August 27th, 2011 07:00

Surprisingly, turning off the touchpad was much easier than expected.  I simply ran this linux command first:

# xinput list

Then I looked in the results for "GlidePoint" which indicates that the touchpad is assigned to id=14.  This info allowed me to turn off the touchpad via this command:

# xinput set-prop 14 "Device Enabled" 0

Now I can create a script that runs this command at startup, then the touchpad will be "off" all the time.  Ideally I will also be able to write a script that lets me turn it on and off as needed via the keyboard.

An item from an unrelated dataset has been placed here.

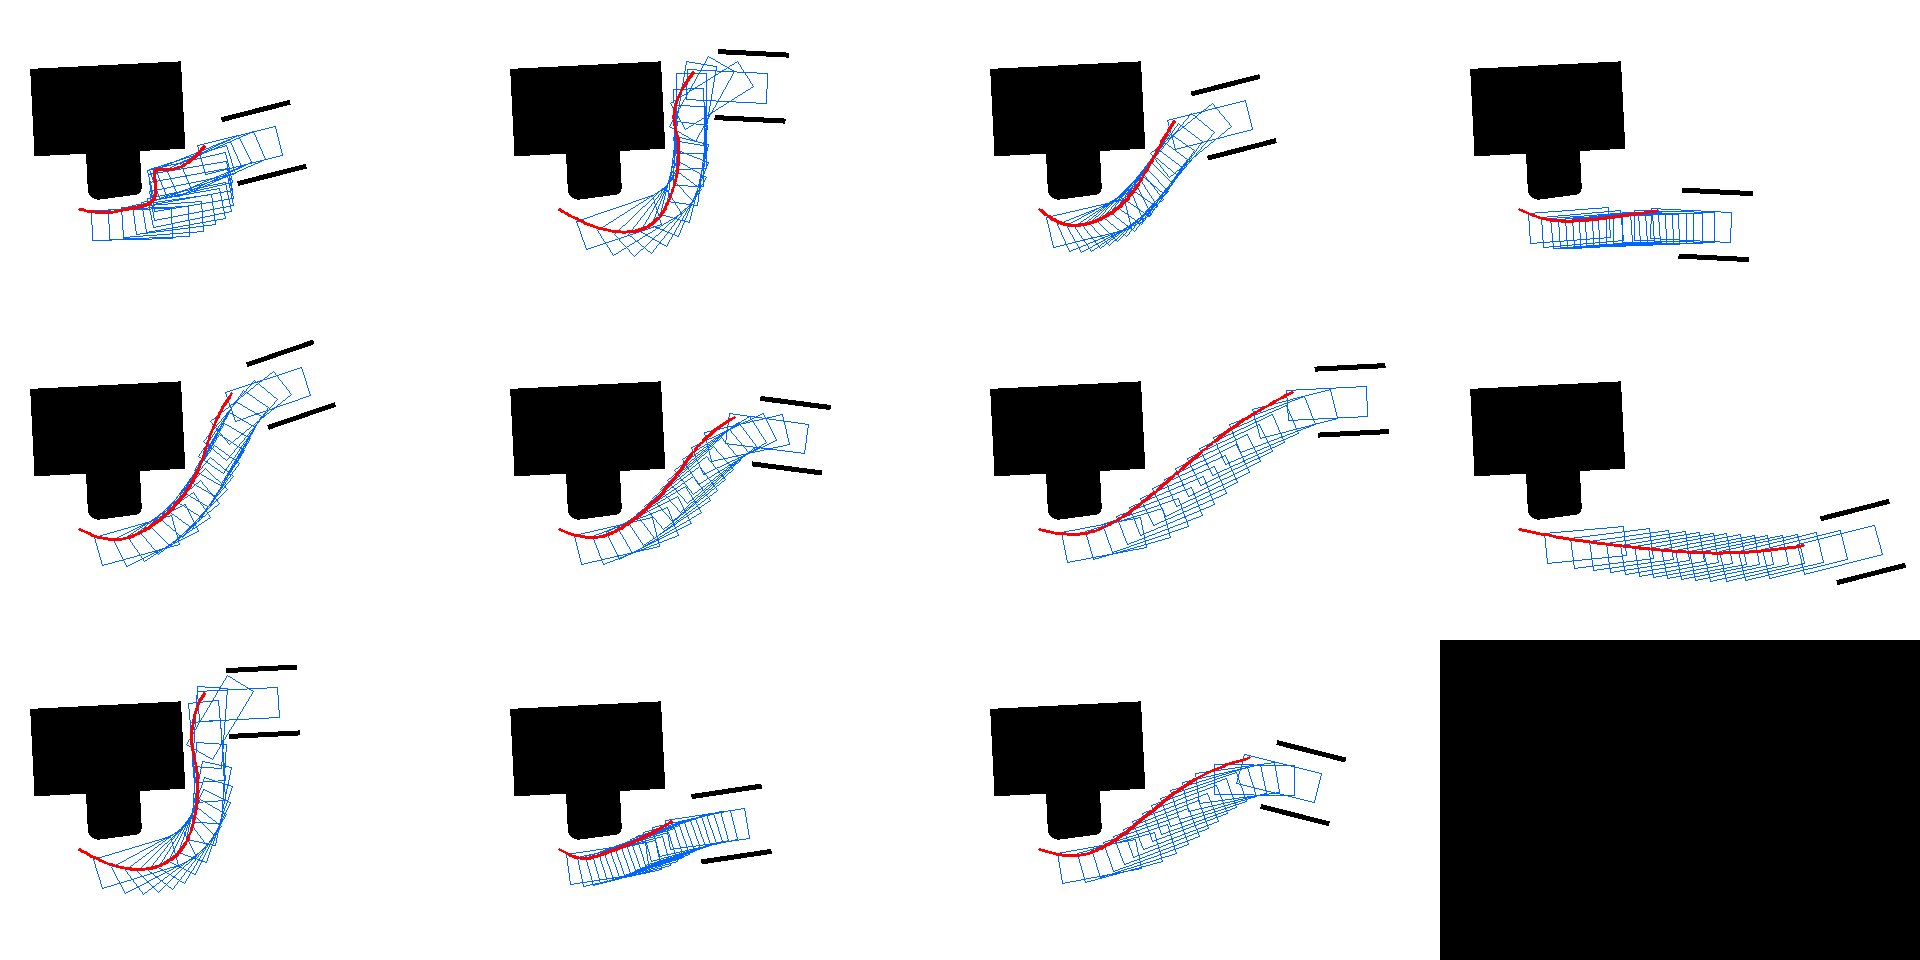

Thank you Royan for posting a link to this page which helped me to successfully turn off the touchpad in Ubuntu 11.04:

help.ubuntu.com/.../SynapticsTouchpad

January 5th, 2012 20:00

Wish this was a solution that regular non-advanced users could apply. So frustrating.

3 Posts

February 14th, 2012 03:00

The simple and more elegant solution is to install a patch to have the touchpad seen as such, not as a mouse. Read here how to do it.

Install the *.deb, restart and go to System settings> Mouse and Touchpad > [click the new] Touchpad tab > tick the "Disable touchpad while typing".

On the other hand, on my V3750 with ubuntu 11.10,  Fn+F3 turns the  touchpad On/Off out of the box no problems.

5 Posts

April 21st, 2012 23:00

The simple and more elegant solution is to install a patch to have the touchpad seen as such, not as a mouse. Read here how to do it.

Install the *.deb, restart and go to System settings> Mouse and Touchpad > [click the new] Touchpad tab > tick the "Disable touchpad while typing".

On the other hand, on my V3750 with ubuntu 11.10,  Fn+F3 turns the  touchpad On/Off out of the box no problems.

This works great on the Dell Latitude E5410 on Linux Mint 12 as well by the way, and the direct link to the driver is:
http://people.canonical.com/~sforshee/alps-touchpad/psmouse-alps-0.6/psmouse-alps-dkms_0.6_all.deb

To install:

sudo dpkg -i psmouse-alps-dkms_0.6_all.deb

I hate the touchpad PERIOD!  I come from a Toshiba background that used the ACCUPOINT STICK as it is technically referred to.  I'm not sure who gave it another name, but this is the original, official name for the mouse in the middle of the keyboard that I much prefer over the touchpad.  In fact, Dell sent my laptop to me originally with only a touchpad, and being a laptop technician for a number of years in a Toshiba Premier Service Center, I do know a thing or two about stripping a laptop down the base pan and putting it back together in record times.  I had to order the special keyboard AND palmrest and put it in myself.  
The touchpad does indeed become unresponsive when I am typing using the system settings.  Where this is a complete solution now, is that after loading the driver, it splits the touchpad out of the equation, and I can write a script to disable the touchpad entirely now!  Previously the touchpad and Accupoint stick were tied together,  After loading the driver, simply do an:
xinput list
Which gives you:
⎡ Virtual core pointer                    	id=2	[master pointer  (3)]
⎜ ↳ Virtual core XTEST pointer id=4 [slave pointer (2)]
⎜ ↳ DualPoint Stick id=11 [slave pointer (2)]
⎜ ↳ AlpsPS/2 ALPS DualPoint TouchPad id=12 [slave pointer (2)]
 
 
 
 
And you can now disable the touchpad with:
xinput set-prop 12 "Device Enabled" 0
 

5 Posts

April 22nd, 2012 00:00

Also, if you feel comfortable with a screwdriver, you can always try and unplug the touchpad altogether if it's separate from the Accupoint on your system and if this is something you want to do, but I prefer software.